Y fue en la penúltima jornada de la fase de grupos de la Champions donde el Real Madrid ofreció lo que podría considerarse su mejor partido de la temporada.

Un lavado de cara

El equipo demostró que, cuando lo desea, es capaz de correr y presionar efectivamente. Quedó muy atrás la imagen de finales de año o la mostrada en Albacete. El Madrid de Arbeloa ante el Mónaco fue otro: agresivo, intenso, hambriento en la presión alta y con una actitud claramente reivindicativa desde el inicio.

En el Santiago Bernabéu, el equipo se mostró eléctrico, comprometido con la presión y mantuvo un ritmo elevado durante todo el encuentro, sin bajar el pie del acelerador. Vinicius y Bellingham usaron el escenario para lanzar mensajes claros al público con celebraciones cargadas de intención.

Los jugadores del Real Madrid celebran el gol de Bellingham en la victoria ante el Mónaco.

Los jugadores del Real Madrid celebran el gol de Bellingham en la victoria ante el Mónaco. Reuters

El brasileño realizó un partido sobresaliente, imparable en duelos individuales y decisivo, y dedicó su gol a Arbeloa, ignorando a la grada. Por su parte, el inglés tuvo un gesto dirigido a quienes critican su vida nocturna.

La acción de Jude no pasará desapercibida, y será importante que su rendimiento lo respalde para que dicha celebración no se vuelva en su contra.

Por encima de todos, sobresalió Kylian Mbappé. El francés marcó el camino con sacrificio, presionando como si las críticas fuesen en su contra. Anotó dos goles más –ya suma 32– y desplegó un constante esfuerzo físico que contagió al resto del equipo.

Tras esta victoria, Arbeloa tiene motivos para sentirse satisfecho. Lo que ha venido anunciando en rueda de prensa, aunque para algunos resulte exagerado, comienza a materializarse.

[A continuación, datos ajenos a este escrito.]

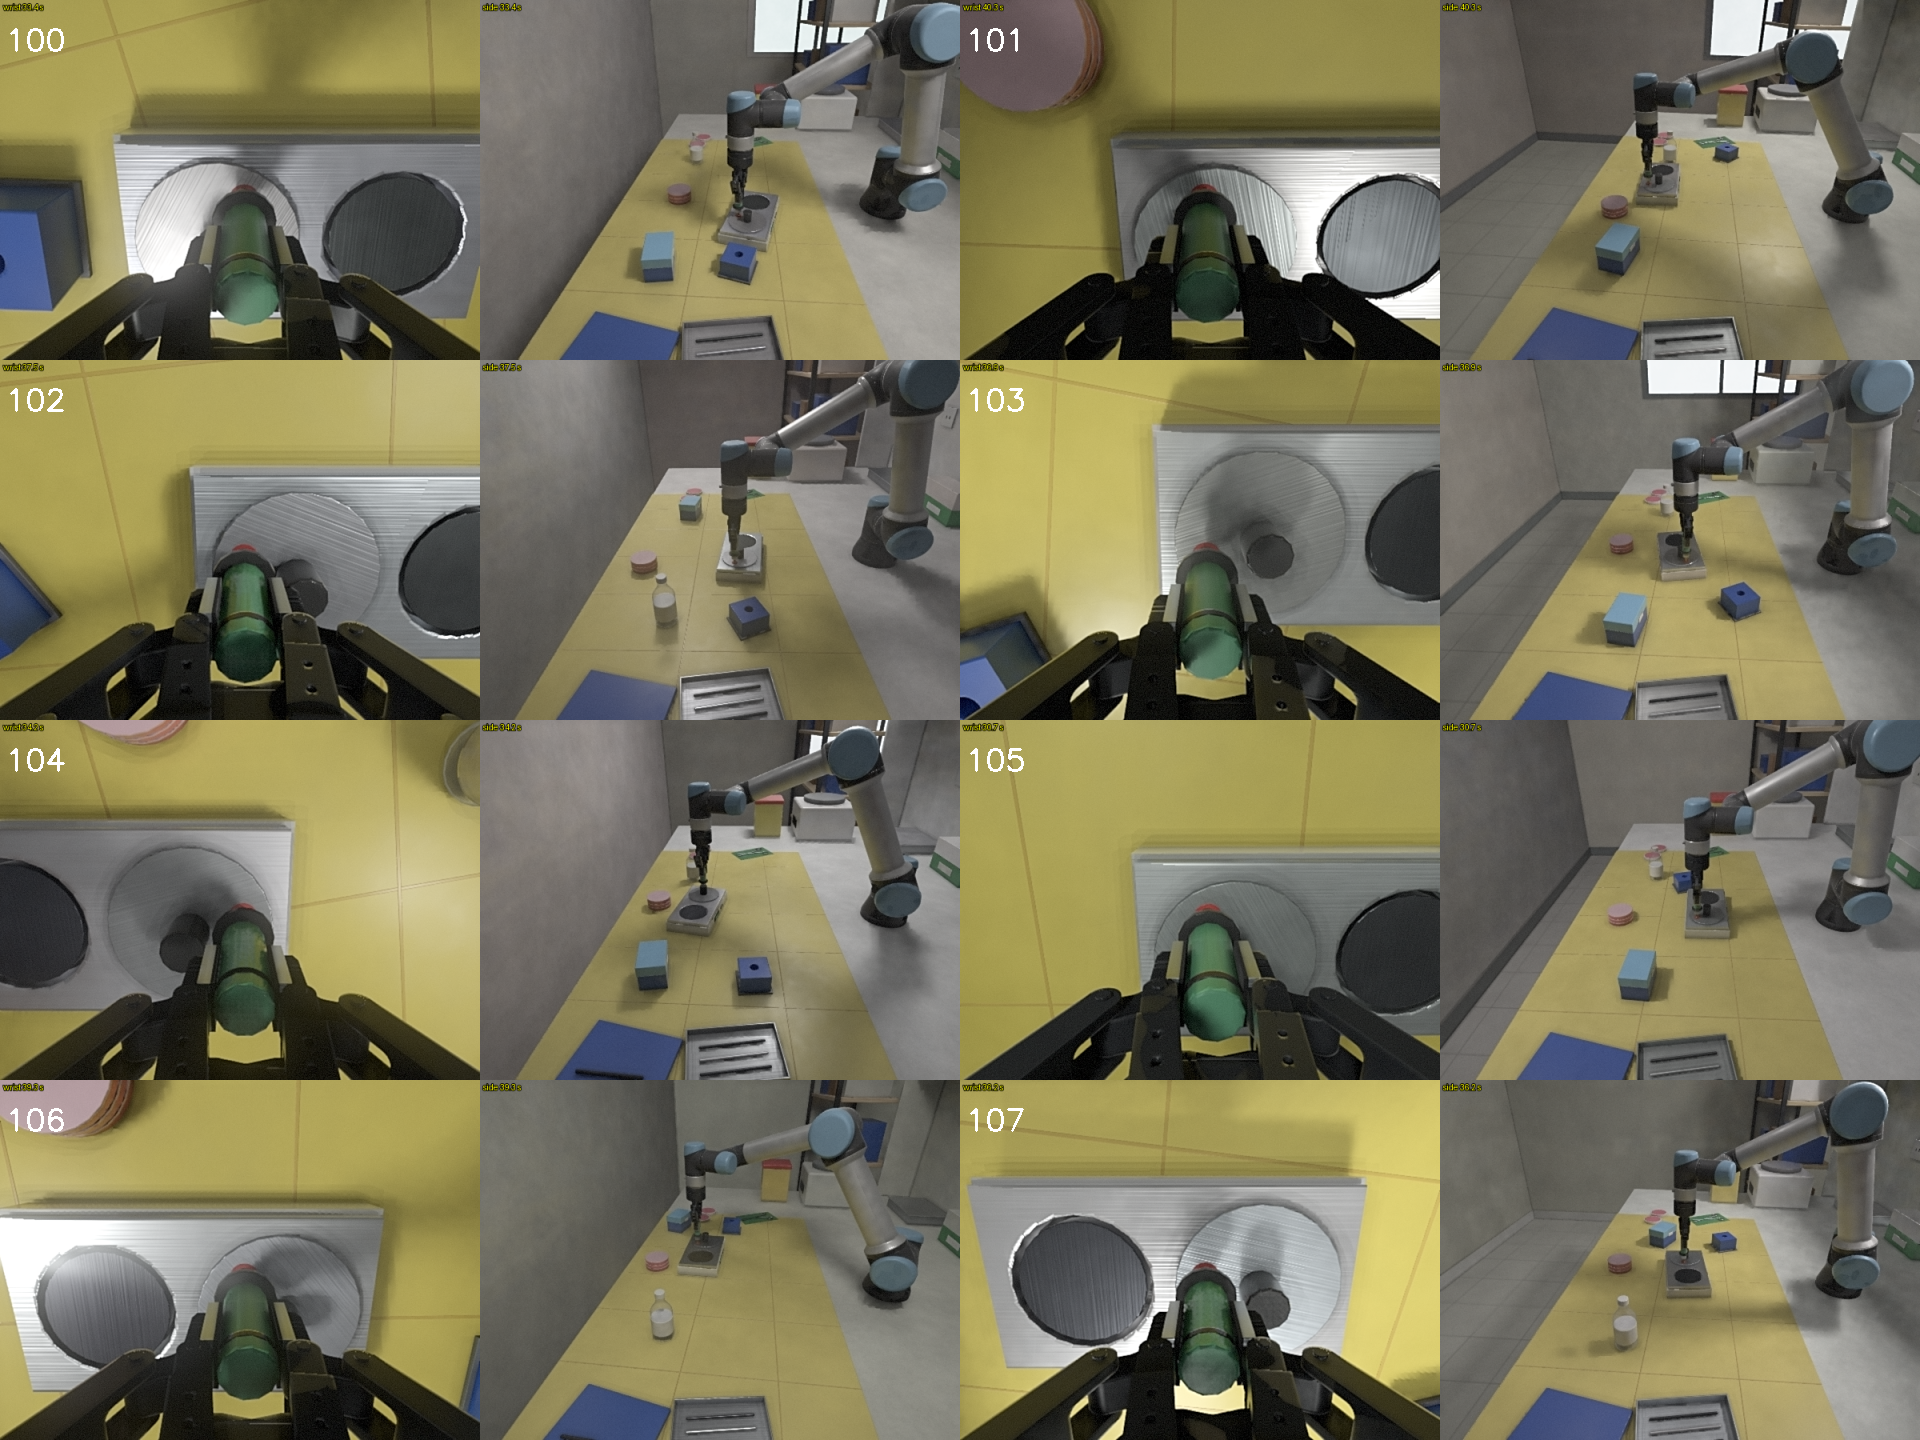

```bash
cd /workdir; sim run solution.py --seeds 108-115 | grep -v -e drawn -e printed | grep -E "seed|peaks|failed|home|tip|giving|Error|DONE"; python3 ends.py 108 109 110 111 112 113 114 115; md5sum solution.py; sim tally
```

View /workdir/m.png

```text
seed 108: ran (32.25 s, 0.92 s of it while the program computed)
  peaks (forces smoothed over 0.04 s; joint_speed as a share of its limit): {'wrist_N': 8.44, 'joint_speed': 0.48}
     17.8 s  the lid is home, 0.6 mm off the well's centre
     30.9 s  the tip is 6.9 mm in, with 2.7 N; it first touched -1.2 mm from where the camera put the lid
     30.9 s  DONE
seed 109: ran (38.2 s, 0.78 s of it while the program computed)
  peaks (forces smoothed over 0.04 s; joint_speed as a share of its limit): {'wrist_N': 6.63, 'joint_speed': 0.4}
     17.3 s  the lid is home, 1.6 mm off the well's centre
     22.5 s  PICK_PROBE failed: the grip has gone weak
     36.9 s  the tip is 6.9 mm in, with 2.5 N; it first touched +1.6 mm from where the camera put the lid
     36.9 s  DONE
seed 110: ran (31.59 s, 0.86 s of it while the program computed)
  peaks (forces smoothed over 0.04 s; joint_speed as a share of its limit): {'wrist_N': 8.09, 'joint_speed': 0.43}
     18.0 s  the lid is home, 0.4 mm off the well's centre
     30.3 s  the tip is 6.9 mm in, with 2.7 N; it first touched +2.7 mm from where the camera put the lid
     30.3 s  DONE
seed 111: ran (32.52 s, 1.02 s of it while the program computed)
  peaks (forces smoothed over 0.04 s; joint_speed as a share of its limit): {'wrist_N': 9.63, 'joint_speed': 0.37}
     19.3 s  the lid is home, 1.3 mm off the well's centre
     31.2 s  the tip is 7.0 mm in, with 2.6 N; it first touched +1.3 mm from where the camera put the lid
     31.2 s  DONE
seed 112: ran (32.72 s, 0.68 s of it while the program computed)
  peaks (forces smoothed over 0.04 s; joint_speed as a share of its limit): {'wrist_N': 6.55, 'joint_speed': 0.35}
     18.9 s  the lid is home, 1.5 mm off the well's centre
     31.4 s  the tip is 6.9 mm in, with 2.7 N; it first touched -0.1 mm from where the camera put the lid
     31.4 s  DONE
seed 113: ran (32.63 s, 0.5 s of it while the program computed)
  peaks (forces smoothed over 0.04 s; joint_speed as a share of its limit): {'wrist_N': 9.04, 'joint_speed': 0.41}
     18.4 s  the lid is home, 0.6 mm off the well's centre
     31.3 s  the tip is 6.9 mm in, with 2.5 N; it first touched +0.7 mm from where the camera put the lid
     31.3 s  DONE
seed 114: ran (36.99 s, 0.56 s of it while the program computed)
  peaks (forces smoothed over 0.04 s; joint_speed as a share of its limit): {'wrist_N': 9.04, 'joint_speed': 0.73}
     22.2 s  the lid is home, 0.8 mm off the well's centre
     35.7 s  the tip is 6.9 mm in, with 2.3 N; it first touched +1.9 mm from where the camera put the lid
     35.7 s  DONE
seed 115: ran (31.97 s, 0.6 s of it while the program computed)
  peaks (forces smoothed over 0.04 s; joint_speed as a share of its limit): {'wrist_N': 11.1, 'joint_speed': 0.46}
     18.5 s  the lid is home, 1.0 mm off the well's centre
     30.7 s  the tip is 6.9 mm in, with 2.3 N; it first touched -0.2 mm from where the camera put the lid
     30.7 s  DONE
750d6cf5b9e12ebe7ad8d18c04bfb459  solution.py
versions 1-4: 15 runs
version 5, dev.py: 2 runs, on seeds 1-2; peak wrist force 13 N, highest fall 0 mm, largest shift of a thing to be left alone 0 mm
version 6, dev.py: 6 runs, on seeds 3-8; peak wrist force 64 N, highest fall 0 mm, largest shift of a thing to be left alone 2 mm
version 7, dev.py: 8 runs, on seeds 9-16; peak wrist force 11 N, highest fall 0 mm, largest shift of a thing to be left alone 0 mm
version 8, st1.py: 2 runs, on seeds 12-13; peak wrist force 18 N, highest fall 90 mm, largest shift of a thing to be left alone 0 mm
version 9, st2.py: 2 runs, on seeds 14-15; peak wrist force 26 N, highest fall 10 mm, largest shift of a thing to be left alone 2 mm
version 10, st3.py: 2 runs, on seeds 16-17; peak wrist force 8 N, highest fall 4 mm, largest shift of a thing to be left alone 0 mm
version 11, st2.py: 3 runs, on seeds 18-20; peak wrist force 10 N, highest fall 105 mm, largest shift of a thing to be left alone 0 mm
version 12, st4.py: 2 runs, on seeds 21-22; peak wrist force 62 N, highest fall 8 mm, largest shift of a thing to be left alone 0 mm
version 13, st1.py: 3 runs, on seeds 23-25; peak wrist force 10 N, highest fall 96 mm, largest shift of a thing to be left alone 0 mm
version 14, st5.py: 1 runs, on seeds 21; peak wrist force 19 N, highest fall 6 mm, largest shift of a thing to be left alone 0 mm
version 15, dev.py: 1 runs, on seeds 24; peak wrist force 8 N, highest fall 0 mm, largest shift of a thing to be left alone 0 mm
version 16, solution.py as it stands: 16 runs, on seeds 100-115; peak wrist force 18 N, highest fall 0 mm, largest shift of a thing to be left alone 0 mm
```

Es cierto que aún existe margen de mejora en defensa, sobre todo en una línea afectada por lesiones, pero finalmente la afición madridista disfrutó de una noche completa con su equipo. Seis goles que no se veían en Chamartín desde el 2 de abril de 2023 contra el Valladolid.

El Real Madrid ha sabido recuperarse tras atravesar un momento especialmente complicado. Lo sucedido el pasado sábado ante el Levante dejó una huella profunda en el vestuario.

El dominio del juego

El Real Madrid bajo la dirección de Álvaro Arbeloa ha encontrado un equilibrio que parecía esquivo durante la etapa de Xabi Alonso. Frente al Levante y al Mónaco, el equipo mostró un dominio absoluto en la posesión y, más importante aún, un control constante a lo largo de cada fase del partido.

La presión adelantada se tradujo en recuperaciones rápidas, y el equipo no perdió compostura tras cometer errores con el balón. La circulación fue fluida, con los mediocentros siempre disponibles entre líneas, evitando en la mayoría de las ocasiones que el rival superase la primera línea defensiva.

Arbeloa, sonriente antes del partido contra el Mónaco en Champions.

Arbeloa, sonriente antes del partido contra el Mónaco en Champions. Reuters

Arbeloa ha logrado dotar al Madrid de una identidad más definida: intenso sin el balón, paciente cuando lo posee. Su elección de laterales más adelantados y extremos interiores crea superioridades en bandas y obliga al rival a replegarse, liberando el centro del campo.

En ambos partidos, la lectura táctica fue impecable: el entrenador manejó los ritmos con inteligencia y mostró una madurez destacable en sus decisiones. Este Real Madrid proyecta autoridad, algo que con Xabi Alonso se intuía, pero no terminaba de reflejarse en el desempeño colectivo.

Objetivo: Liga y Champions

Los futbolistas asumieron el disgusto de la afición, aunque también compartieron la sensación de que la crítica fue en ocasiones excesiva e injusta, con un trato especialmente duro hacia Vinicius Junior.

Tras el encuentro ante el Mónaco, Arbeloa no evitó responder cuando le preguntaron si este Real Madrid debe considerarse candidato a la Champions: «El Madrid siempre es favorito a todo, este es el Madrid, es su competición y siempre parte como favorito».

Y lo cierto es que, si mantiene el nivel mostrado contra el equipo del Principado, el conjunto blanco podrá competir de igual a igual con cualquier rival.